Even Harper Lee’s Editor Didn’t Know To Kill a Mockingbird Was Getting a Sequel
The initial giddy shock over yesterday’s announcement that Harper Lee would be publishing a sequel to To Kill a Mockingbird has subsided to suspicion over why it would be published, and a recent interview with Lee’s editor just made this situation more shady.
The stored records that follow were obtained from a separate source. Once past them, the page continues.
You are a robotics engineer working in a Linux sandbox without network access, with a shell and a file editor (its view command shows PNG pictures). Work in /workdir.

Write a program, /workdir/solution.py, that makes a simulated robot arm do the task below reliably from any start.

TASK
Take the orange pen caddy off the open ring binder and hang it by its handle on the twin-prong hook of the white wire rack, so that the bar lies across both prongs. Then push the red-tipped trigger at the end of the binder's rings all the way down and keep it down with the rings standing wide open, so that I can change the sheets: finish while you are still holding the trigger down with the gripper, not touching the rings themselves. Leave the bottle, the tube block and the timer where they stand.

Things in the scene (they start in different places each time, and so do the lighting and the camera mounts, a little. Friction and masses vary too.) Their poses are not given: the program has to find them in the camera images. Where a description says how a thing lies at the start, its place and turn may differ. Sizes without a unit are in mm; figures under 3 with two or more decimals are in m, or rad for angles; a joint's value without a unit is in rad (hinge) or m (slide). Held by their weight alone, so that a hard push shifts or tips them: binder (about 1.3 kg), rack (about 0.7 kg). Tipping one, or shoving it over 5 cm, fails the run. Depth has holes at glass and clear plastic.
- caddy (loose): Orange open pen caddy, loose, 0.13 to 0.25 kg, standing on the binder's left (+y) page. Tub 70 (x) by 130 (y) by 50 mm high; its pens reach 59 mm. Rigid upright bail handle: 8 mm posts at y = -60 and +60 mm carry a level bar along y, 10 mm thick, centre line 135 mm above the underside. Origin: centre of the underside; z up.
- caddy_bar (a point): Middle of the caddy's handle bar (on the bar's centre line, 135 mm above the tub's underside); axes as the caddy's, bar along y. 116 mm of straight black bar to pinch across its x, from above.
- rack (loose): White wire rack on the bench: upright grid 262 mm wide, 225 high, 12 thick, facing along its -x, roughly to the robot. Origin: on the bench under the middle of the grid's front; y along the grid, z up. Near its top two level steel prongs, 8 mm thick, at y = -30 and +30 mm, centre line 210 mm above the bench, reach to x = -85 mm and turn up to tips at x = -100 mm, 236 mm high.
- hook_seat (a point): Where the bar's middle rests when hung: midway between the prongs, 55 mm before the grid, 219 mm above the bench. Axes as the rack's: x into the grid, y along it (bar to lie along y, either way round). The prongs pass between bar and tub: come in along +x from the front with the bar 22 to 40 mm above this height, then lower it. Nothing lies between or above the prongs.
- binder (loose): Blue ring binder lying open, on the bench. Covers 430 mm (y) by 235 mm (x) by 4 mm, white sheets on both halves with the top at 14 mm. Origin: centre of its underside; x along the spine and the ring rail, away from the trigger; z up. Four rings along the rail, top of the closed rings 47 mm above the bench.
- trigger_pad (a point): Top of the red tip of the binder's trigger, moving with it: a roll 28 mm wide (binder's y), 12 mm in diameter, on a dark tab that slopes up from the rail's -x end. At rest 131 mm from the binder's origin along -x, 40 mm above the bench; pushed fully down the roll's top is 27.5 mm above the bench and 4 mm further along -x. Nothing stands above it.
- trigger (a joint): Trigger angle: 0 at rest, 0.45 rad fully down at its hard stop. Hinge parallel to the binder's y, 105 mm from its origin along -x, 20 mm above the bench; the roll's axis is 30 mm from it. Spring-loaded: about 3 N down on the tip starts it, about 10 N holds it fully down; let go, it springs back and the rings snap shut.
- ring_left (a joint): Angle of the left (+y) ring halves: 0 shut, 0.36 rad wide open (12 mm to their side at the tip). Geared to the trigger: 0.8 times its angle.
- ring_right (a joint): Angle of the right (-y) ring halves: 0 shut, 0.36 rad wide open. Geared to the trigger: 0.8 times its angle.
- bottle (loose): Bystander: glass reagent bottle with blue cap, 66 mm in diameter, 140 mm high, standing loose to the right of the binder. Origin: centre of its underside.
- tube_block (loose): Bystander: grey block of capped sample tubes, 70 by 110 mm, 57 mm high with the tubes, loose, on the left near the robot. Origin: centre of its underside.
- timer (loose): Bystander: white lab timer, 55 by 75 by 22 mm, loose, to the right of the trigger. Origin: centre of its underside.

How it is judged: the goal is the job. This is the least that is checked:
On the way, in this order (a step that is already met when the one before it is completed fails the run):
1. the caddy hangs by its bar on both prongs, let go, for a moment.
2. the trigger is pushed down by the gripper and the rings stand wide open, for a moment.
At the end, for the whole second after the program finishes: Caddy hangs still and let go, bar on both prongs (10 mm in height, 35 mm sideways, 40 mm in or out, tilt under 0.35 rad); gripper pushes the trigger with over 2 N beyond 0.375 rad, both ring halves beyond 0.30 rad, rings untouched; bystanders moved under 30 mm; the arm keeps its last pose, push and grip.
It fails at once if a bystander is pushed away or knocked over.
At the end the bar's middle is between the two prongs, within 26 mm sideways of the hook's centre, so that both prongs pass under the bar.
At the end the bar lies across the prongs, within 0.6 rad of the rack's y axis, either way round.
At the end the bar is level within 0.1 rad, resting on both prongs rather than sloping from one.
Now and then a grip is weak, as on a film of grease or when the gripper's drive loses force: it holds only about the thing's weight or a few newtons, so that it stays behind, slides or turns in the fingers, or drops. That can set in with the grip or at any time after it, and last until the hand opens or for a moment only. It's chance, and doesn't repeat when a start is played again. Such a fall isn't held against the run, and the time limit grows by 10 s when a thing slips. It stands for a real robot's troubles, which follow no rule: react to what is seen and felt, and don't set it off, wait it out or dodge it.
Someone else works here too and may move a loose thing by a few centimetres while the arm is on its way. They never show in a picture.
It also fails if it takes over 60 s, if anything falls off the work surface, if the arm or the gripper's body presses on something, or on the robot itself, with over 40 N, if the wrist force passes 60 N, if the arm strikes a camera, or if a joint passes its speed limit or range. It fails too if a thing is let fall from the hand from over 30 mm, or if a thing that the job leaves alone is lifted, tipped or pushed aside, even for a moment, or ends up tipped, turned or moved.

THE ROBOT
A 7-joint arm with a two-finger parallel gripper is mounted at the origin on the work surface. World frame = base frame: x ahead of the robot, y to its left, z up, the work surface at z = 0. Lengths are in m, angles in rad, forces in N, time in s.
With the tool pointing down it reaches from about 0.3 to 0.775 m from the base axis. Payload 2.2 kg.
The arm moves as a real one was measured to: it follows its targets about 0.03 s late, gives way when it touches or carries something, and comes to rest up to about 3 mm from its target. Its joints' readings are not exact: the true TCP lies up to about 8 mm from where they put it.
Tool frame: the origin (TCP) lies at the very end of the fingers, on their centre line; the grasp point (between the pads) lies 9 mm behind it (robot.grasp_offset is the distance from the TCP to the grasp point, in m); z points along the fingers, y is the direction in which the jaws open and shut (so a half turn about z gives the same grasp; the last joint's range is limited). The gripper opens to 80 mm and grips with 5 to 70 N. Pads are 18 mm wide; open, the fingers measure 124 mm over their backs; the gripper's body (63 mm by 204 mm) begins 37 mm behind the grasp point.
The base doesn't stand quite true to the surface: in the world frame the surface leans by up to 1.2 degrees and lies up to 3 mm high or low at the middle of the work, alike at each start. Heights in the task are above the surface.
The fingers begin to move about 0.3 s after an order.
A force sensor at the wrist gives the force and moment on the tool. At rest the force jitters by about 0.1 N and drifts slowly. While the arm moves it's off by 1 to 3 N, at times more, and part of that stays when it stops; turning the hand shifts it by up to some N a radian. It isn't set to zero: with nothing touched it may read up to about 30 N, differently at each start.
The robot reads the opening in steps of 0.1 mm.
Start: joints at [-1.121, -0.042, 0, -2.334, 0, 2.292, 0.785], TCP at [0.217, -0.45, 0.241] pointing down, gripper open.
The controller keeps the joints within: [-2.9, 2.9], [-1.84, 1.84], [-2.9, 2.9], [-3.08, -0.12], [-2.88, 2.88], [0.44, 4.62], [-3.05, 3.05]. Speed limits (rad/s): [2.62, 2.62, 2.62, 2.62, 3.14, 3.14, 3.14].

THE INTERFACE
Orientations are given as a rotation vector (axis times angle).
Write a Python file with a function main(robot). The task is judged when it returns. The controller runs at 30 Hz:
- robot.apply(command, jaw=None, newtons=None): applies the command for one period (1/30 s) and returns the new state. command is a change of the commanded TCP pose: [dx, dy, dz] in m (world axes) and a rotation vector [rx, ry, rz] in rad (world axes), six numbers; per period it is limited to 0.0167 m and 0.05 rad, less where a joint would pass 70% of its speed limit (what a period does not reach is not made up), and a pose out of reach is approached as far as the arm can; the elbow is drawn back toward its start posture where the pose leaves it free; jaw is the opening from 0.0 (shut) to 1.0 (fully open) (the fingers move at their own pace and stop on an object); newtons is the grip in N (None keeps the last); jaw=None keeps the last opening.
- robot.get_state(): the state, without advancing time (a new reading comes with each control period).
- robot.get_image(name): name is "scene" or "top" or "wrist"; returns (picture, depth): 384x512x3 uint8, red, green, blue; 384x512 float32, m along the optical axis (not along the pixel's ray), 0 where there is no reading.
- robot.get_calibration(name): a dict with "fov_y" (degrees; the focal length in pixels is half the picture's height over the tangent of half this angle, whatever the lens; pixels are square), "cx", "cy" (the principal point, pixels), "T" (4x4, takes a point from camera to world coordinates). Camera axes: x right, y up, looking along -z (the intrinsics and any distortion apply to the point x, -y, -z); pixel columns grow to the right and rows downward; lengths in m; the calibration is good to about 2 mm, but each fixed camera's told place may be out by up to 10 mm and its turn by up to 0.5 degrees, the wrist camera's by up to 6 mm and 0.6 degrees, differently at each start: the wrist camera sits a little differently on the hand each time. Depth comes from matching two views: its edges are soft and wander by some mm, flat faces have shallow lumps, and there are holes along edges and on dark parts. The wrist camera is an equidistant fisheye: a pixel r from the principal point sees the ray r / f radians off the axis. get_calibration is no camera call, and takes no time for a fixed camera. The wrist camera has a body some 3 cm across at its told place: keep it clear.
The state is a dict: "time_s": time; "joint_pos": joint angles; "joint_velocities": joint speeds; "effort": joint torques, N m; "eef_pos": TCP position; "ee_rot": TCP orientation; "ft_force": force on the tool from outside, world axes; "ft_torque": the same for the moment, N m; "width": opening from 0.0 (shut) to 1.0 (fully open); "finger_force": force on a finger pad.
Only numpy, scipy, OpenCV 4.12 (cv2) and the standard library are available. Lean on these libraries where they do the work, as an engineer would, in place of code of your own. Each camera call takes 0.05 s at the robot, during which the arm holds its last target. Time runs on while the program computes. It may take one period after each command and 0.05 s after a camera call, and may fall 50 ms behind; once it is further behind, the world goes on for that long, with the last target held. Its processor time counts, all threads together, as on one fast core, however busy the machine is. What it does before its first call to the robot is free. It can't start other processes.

In an interview with Vulture, Hugh Van Dusen, Lee’s editor at HarperCollins, said that he didn’t learn about Go Set a Watchman‘s existence until yesterday, like the rest of us. “Other people have read it at Harper, but I haven’t yet,” Van Dusen, who’s been Lee’s editor for years, told Vulture. “The book had been a deep secret here, even to me.” (According to a press release, the novel was written before Lee started work on To Kill A Mockingbird, in the 1950’s.)
The rest of the interview was flagged by The Toast as “one of the most confusing interviews I’ve ever seen,” mainly for Van Dusen’s use of phrases along the lines of “The version I was told,” “I don’t know this for a fact,” and “If it has been edited, nobody’s told me.”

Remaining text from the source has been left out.